I take off the Band-Aid on the chin. How can anyone possibly have sex with a Band-Aid on the chin? Once again begins the flow. Two Band-Aids later I find myself still a fount of blood.
What am I to do? Awash in a sea of infection and disaffection, mired in anxiety and despair, dropping T-cells by the minute, I sit and stare at my ghastly reflection in the mirror, pray for coagulation. Studmeister is on his way in a cab, ready for action. I’m locked in the bathroom, crying over my dowry of diseased precious bodily fluids.
Of course, he never shows. I don’t have his number. He doesn’t call with explanations.
Evidently, Some Higher Power is teaching me a lesson.
Why do I even bother with the phone-sex line? I’m bound to be disappointed. Even if Mister Wrong showed up and was as appealing as he indicated, what would be the likelihood of sustaining a relationship that would last five minutes past orgasm? Surely I have experienced enough personal growth that I don’t need to rely on cheap anonymous sex for kicks. How many more nights am I destined to wait fruitlessly in my humble abode for the Falcon video equivalent of Elijah? He’ll never come. I’ll never come. What’s the point?
Two hours later, when the bleeding has finally subsided, I dial that elusive number again. This time, I go to his place.

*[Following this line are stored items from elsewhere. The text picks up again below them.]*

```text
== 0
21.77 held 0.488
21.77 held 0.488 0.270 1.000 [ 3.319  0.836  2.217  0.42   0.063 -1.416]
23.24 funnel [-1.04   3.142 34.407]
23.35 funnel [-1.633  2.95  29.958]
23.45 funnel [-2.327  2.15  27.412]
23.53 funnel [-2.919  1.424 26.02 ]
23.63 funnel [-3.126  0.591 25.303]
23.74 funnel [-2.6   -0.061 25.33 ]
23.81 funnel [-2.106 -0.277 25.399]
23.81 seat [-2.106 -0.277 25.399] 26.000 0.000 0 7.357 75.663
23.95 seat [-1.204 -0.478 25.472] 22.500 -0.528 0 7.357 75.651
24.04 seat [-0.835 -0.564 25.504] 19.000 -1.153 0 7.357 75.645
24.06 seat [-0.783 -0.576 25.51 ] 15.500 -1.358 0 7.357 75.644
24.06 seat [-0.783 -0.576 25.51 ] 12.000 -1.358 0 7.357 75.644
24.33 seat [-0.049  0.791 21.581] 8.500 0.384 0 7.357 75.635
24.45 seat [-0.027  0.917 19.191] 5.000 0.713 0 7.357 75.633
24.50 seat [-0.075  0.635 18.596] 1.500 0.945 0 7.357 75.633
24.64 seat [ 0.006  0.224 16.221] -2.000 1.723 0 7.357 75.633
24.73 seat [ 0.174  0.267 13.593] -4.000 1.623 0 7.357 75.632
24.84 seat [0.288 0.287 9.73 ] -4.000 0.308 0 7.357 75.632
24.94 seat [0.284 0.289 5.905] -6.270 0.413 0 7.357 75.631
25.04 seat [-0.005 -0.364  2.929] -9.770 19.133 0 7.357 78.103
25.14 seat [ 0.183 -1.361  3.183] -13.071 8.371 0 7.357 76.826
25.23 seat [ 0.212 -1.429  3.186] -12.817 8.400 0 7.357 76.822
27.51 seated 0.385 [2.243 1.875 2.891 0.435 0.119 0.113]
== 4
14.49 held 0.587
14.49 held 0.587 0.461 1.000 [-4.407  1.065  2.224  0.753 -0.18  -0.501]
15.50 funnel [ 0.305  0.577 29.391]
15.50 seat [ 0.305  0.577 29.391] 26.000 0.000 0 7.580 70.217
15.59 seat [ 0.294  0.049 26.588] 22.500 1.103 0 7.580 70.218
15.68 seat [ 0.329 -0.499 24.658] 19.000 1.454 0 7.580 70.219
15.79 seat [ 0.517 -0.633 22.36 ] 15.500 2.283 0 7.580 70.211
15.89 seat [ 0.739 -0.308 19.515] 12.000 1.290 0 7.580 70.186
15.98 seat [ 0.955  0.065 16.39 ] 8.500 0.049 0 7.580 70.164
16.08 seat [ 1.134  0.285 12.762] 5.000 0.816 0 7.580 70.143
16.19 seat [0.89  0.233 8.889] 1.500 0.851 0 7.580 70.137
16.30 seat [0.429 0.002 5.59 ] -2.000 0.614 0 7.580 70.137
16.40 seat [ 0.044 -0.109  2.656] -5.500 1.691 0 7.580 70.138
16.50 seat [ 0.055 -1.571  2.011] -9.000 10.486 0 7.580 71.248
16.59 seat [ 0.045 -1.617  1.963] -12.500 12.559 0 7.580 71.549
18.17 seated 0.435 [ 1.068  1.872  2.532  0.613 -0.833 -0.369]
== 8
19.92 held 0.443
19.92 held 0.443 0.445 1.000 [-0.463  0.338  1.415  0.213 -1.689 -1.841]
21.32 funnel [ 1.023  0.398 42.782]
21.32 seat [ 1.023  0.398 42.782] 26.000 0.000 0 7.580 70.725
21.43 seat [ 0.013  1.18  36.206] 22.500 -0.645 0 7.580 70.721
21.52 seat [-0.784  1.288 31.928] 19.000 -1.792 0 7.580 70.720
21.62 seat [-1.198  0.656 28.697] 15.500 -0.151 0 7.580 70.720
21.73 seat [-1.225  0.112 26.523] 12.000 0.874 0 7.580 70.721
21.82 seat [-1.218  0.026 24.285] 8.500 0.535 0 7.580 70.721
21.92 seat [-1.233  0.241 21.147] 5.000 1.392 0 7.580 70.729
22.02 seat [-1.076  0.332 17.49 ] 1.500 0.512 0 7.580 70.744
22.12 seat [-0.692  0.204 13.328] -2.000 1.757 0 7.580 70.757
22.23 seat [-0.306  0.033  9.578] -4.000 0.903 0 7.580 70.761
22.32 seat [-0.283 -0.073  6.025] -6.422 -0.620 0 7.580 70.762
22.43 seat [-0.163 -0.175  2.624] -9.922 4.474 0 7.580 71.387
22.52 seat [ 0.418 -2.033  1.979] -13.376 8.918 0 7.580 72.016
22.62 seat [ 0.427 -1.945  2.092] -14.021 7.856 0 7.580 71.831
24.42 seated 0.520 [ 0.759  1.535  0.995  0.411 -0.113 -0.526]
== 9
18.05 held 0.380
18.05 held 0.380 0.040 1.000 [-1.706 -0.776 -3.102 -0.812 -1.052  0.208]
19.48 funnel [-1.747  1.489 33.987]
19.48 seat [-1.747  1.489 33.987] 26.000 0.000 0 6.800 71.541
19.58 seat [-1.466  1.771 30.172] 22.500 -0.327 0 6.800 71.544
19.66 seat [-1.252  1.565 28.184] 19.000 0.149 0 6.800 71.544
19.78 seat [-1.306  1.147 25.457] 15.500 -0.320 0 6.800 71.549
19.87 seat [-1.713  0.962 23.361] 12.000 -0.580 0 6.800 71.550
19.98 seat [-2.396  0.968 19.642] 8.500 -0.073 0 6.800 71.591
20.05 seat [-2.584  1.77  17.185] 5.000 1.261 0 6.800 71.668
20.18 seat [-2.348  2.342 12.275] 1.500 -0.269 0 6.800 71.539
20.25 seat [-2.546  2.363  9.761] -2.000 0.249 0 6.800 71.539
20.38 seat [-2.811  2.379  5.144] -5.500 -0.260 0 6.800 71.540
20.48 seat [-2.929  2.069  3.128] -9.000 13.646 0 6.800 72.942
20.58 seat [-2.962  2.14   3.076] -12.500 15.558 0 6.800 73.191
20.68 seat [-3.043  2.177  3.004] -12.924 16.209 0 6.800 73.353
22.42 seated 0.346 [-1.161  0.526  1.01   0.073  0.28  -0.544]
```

I love Diseased Pariah News, a ‘zine by and for the HIV-infected that comes out of San Francisco whose motto is “No Teddy bears.” I was delighted to make it into the second issue with this piece. Black humor reigns at DPN. Whenone ofthe first editors died, Beowulf Thorne (not the name he was born with), the surviving founding editor, mixed some of his ashes into the ink. Beowulf is the creator of the comic strip “Captain Condom. In a recent issue of DPN, Captain Condom gets thrown into jail for beating up Louise Hay. Need I say more?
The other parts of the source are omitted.